One of the more interesting
consequences of Henry Cowell’s long campaign for parole had been a
striving for respectability, not only in the demonstrable aspect of his
own character, but even in his art. The music he composed
in jail, and then after his release, tended to be less experimental,
less radical, than he had been attempting before; and the move to New
York cut him off from the more daring musical subcultures of the west
coast. It may be, in other words, that his arrest
and conviction led ultimately to a diminished achievement in his
musical career. But at least, on his release, he was still able to work
in his chosen field. Indeed, thanks to a federal ‘cultural defense’

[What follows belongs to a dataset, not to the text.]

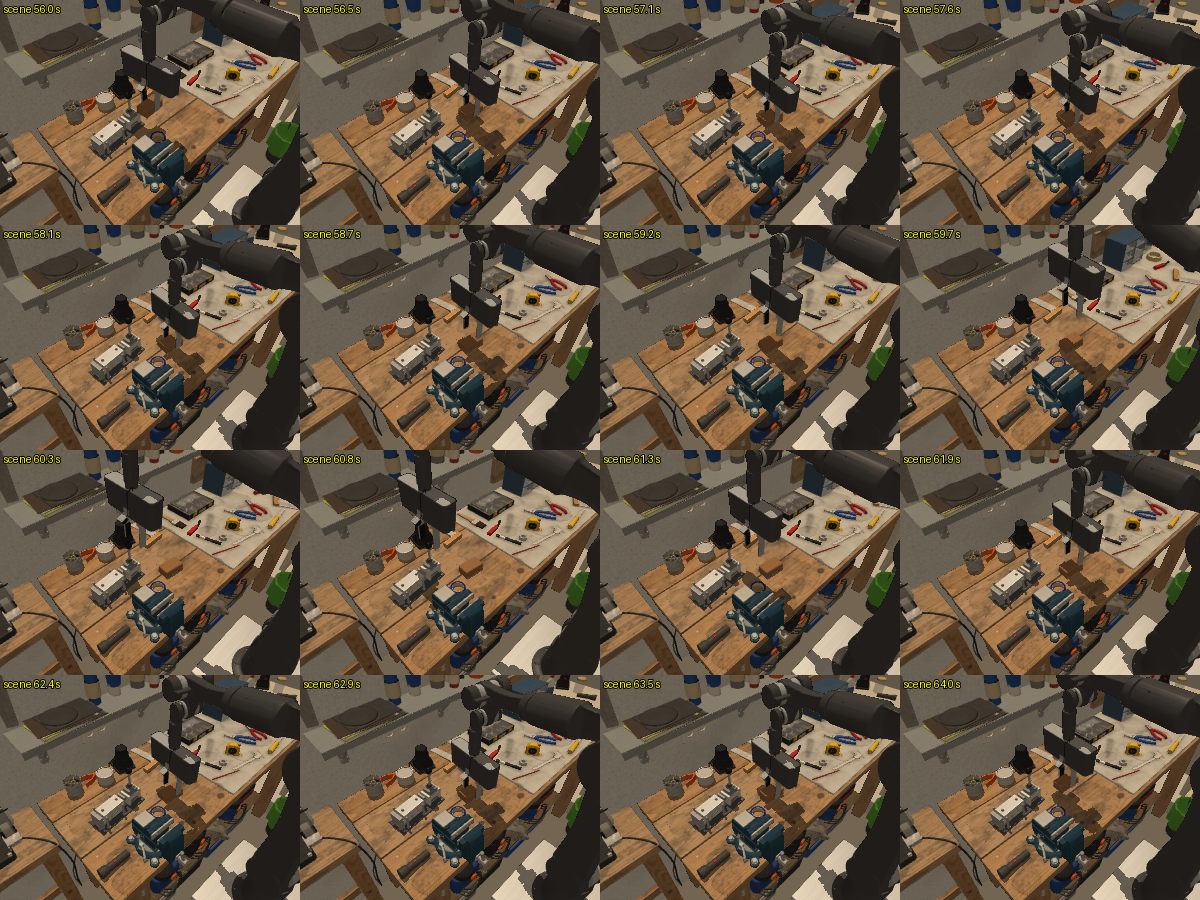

programme which had been instituted as part of the
American war effort, when his civil rights were restored on 3 July 1941
Cowell was able to become a government employee, editing Latin American
music for publication to counter Nazi claims that Latino culture was
not valued by the USA. Fully pardoned by 1943,
Cowell was appointed senior music editor in the overseas branch of the
Office of War Information.[6]
In the long run, Henry Cowell got some
kind of revenge on Charles Ives. In 1955, a year after Ives’ death, he
published an aggressively sycophantic book,
Charles Ives and His Music, in which, referring to himself in the
third person, he reminded the world that he had been instrumental in
first making Ives’ reputation in the late 1920s: ‘Cowell immediately
began to include Ives’s name among the really
important creative figures of the early twentieth century, and to write
and lecture about him persistently both abroad and at home’.[7]
[1]
The papers of a major symposium on Cowell are not forthcoming about
this episode in his life, any more than they are about his sexuality.
San Quentin is mentioned several times, but the reason for imprisonment
only once (pp.155-156), by William Lichtenwanger.
Although Cowell is never treated as homosexual or bisexual, the papers
contain many references to his wife, Sidney Robertson Cowell—David
Nicholls (ed.),
The Whole World of Music: A Henry Cowell Symposium (Amsterdam: Harwood, 1997).
[2]Stuart
Feder, Charles Ives, “My Father’s Song”: A Psychoanalytic Biography (New Haven & London: Yale University Press, 1992), p.343.
[3]Frank
R. Rossiter, Charles Ives and His America (London: Victor Gollancz, 1976), p.169.
[4]Feder,
p.336.
[5]Jan
Swafford, Charles Ives: A Life with Music (New York: Norton, 1996), p.375.
[6]
Michael Hicks, ‘The Imprisonment of Henry Cowell’, Journal of the American Musicological Society 44 (1991), pp.92-119.
[7]Henry
Cowell & Sidney Cowell, Charles Ives and His Music (New York: OUP, 1955), p.105.